Молодой пианист все так же улыбался.
— Почему он это сделал?
— Разве у самоубийства лишь одна причина? Его отвергла семья? Отчаяние? Перечитался Ницше из библиотеки моего отца? Роберт был одержим темой вечного возвращения, круговорота. Круговорот — в сердце его музыки. Он верил, что мы снова, снова и снова живем одну и ту же жизнь и умираем одной и той же смертью, снова и снова возвращаясь к одной и той же ноте длиной в одну тридцать вторую. К вечности. Или же, — мадам Кроммелинк снова зажгла погасшую сигарету, — можно считать, что во всем виновата девушка.
— Какая девушка?
— Роберт любил глупую девушку. Она не любила его в ответ.
— Значит, он убил себя только потому, что она его не любила?
— Возможно, это было фактором. Насколько большим, насколько малым, может сказать один Роберт.
— Но убить себя… Только из-за девушки…
— Не он был первым. И не он будет последним.
— Боже. А девушка, ну, она об этом знала?
— Конечно! Брюгге есть город, который деревня. Она знала. И уверяю вас, пятьдесят лет спустя совесть у этой девушки все еще болит, как ревматизм. Она заплатила бы любую цену, лишь бы Роберт не умер. Но что она может сделать?
— Вы с ней до сих пор общаетесь?
— Да, нам было бы трудно избежать друг друга, — мадам Кроммелинк не сводила глаз с Роберта Фробишера. — Эта девушка хочет, чтобы я ее простила, прежде чем она умрет. Она умоляет меня: «Мне было восемнадцать лет! Поклонничество Роберта было для меня лишь… лишь лестной игрой! Откуда мне было знать, что голодное сердце сожрет душу? Что оно может убить свое тело?» О, мне ее жаль. Я хочу ее простить. Но вот вам истина.
(Теперь она смотрела на меня.)
— Эта девушка мне омерзительна! Она была мне омерзительна всю мою жизнь, и я не знаю, как прекратить это омерзение.
Когда Джулия меня по-настоящему достает, я клянусь себе, что никогда в жизни не буду больше с ней разговаривать. Но, как правило, к чаю уже забываю об этом.
— Злиться на человека пятьдесят лет — это очень долго.
Мадам Кроммелинк мрачно кивнула:
— Я это не рекомендую.
— А вы не пробовали притвориться, что вы ее простили?
— «Притвориться», — она поглядела в сад, — это не правда.
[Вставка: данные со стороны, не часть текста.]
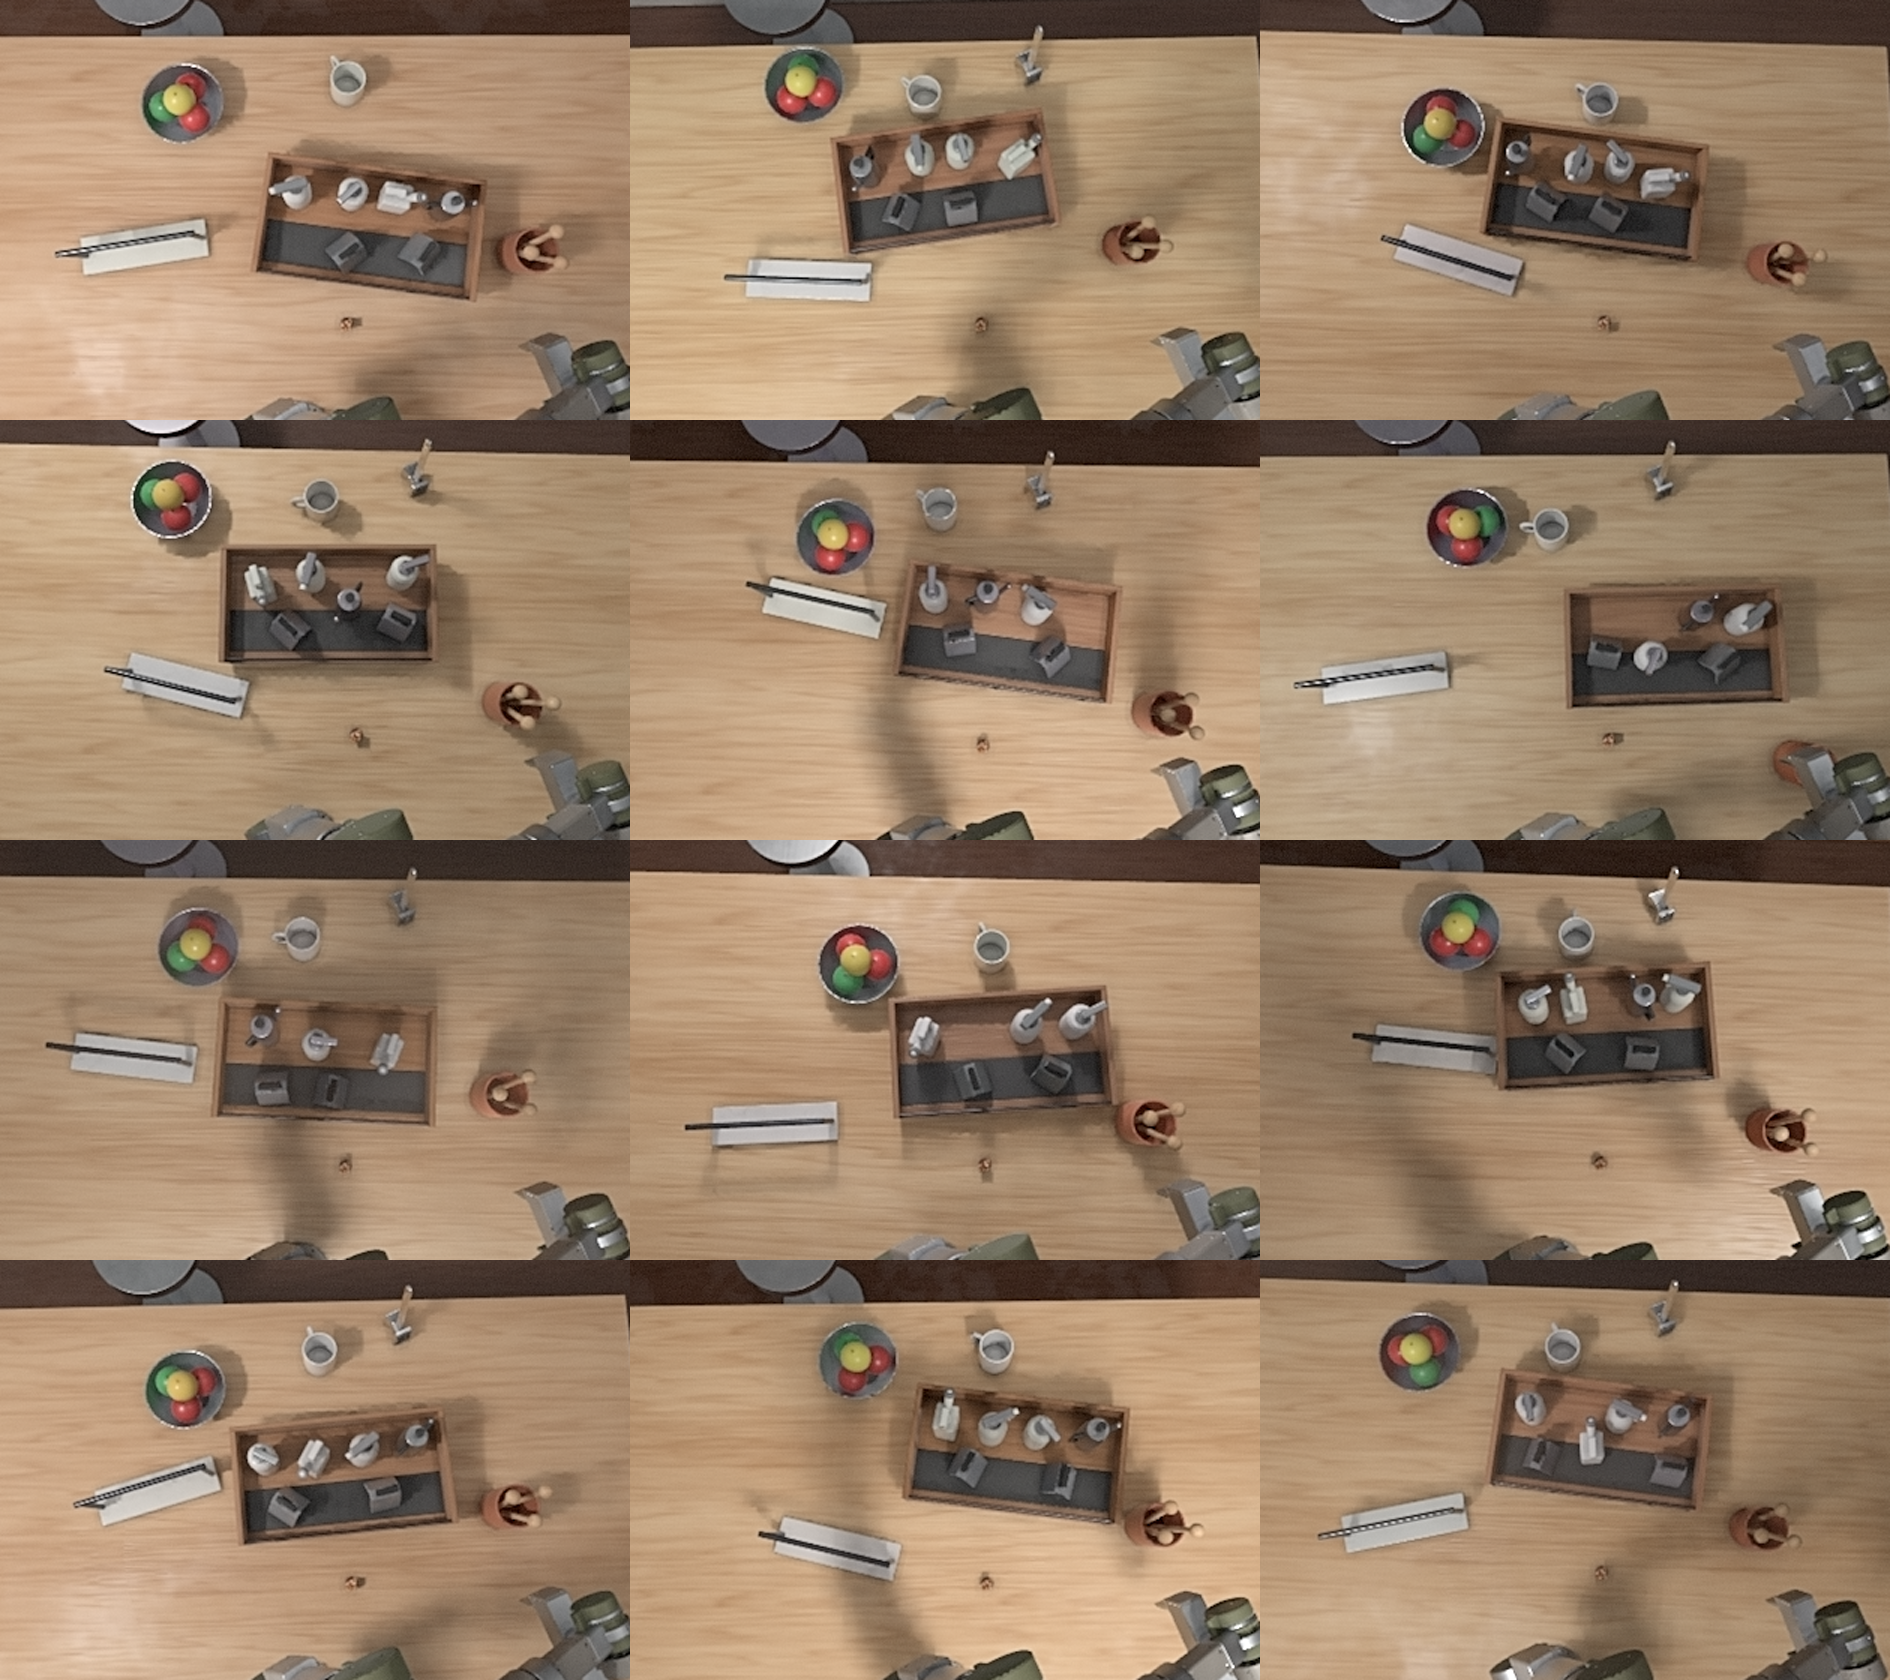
— Но вы сказали две правдивые вещи, так? Одна — то, что вы ненавидите эту девушку. Другая — то, что вы больше не хотите ее ранить. Если вы решите, что вторая истина важнее первой, можно просто сказать ей, что вы ее простили, даже если на самом деле — нет. Ей хотя бы станет легче. Может, и вам тогда будет легче.
Мадам Кроммелинк мрачно разглядывала свои ладони. Сначала с одной стороны, потом с другой.
— Софистика, — объявила она.
Я не знал, что такое софистика, поэтому молчал в тряпочку.
Где-то далеко дворецкий выключил пылесос.
— Теперь «Секстет» Роберта невозможно купить. Вы можете услышать его музыку лишь по счастливой случайности в домах священников в июльские послеполуденные часы. Это ваш единственный шанс в жизни. Джейсон, вы умеете обращаться с граммофоном?
— Конечно.
— Давайте, Джейсон, послушаем другую сторону.
— Отлично, — я перевернул пластинку. Старые пластинки — толстые, как тарелки.
Проснулся кларнет и затанцевал вокруг скрипки с первой стороны.